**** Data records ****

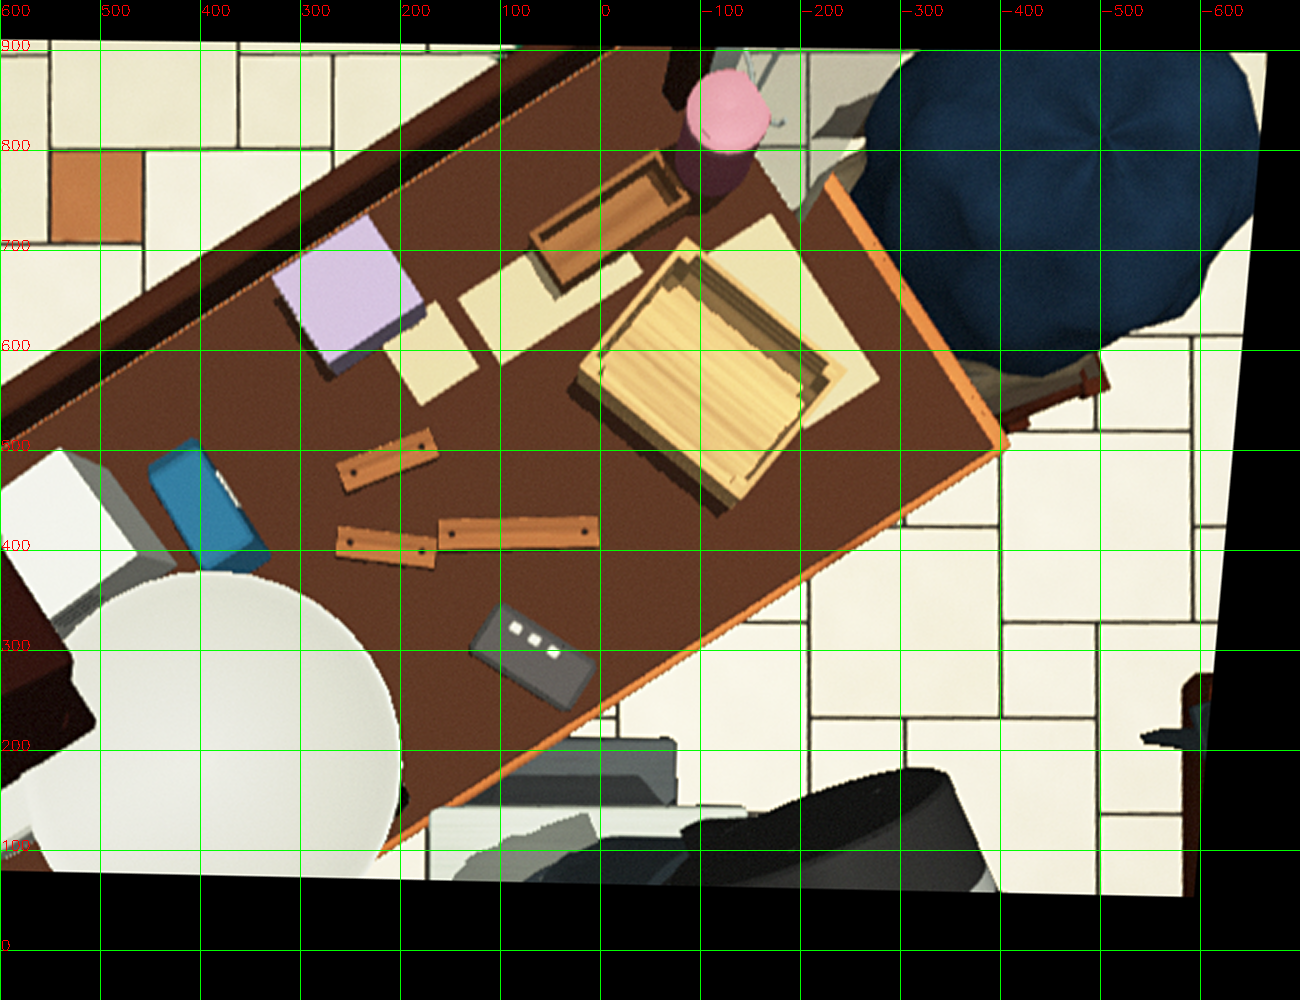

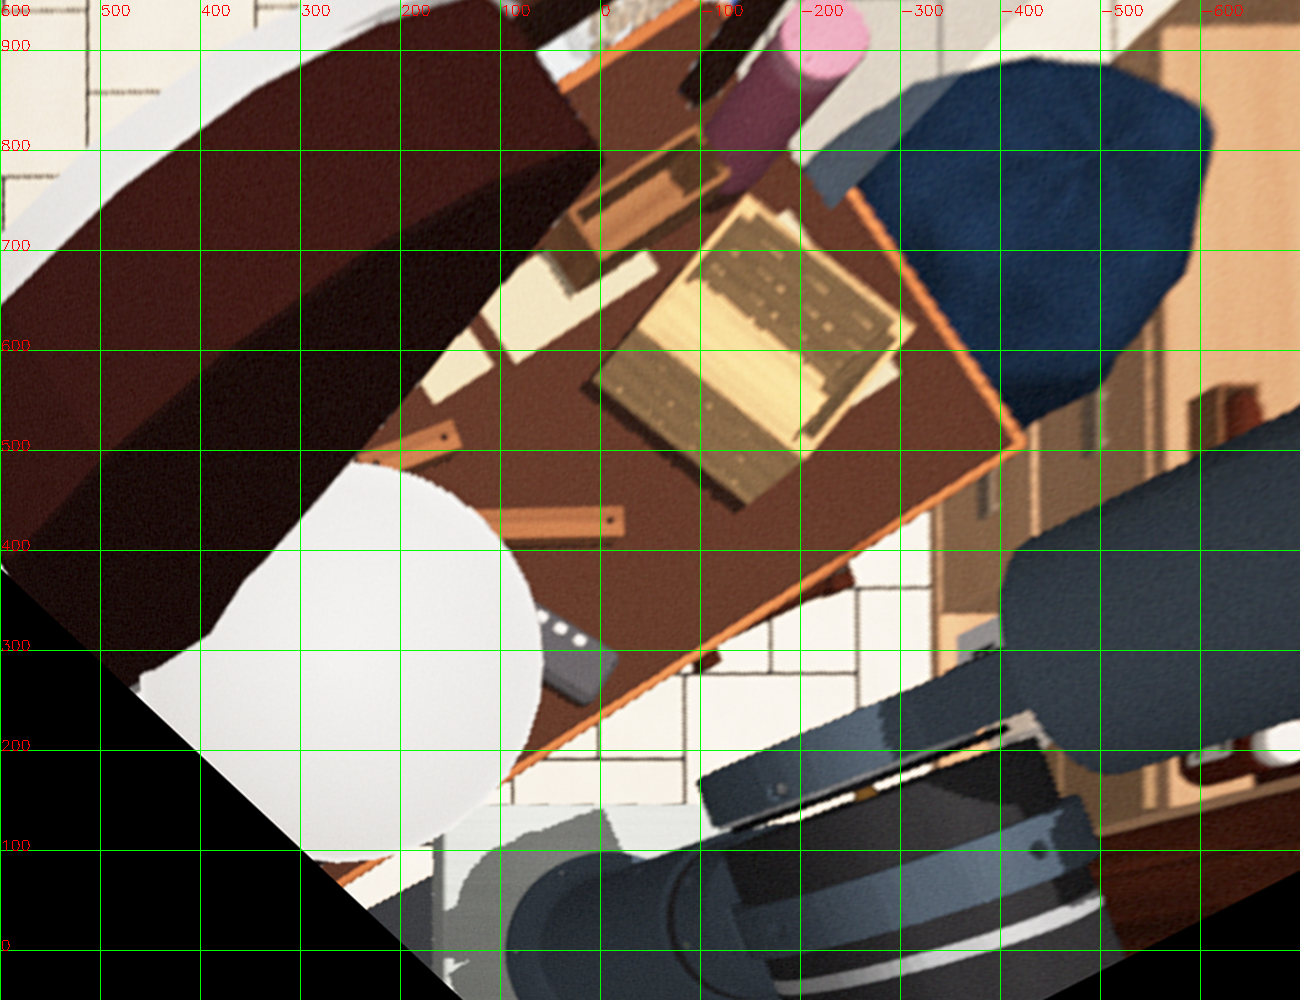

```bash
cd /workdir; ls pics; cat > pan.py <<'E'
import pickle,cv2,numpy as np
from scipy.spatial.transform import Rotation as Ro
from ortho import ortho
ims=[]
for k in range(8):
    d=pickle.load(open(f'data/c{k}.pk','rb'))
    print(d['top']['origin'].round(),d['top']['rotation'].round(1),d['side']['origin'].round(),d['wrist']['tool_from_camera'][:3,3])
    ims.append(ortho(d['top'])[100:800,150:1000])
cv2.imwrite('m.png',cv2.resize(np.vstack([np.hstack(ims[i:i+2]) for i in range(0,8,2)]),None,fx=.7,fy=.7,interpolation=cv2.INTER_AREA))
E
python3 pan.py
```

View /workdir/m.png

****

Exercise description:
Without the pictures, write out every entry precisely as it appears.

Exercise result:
```bash
cd /workdir; ls pics; cat > pan.py <<'E'
import pickle,cv2,numpy as np
from scipy.spatial.transform import Rotation as Ro
from ortho import ortho
ims=[]
for k in range(8):
    d=pickle.load(open(f'data/c{k}.pk','rb'))
    print(d['top']['origin'].round(),d['top']['rotation'].round(1),d['side']['origin'].round(),d['wrist']['tool_from_camera'][:3,3])
    ims.append(ortho(d['top'])[100:800,150:1000])
cv2.imwrite('m.png',cv2.resize(np.vstack([np.hstack(ims[i:i+2]) for i in range(0,8,2)]),None,fx=.7,fy=.7,interpolation=cv2.INTER_AREA))
E
python3 pan.py
```

View /workdir/m.png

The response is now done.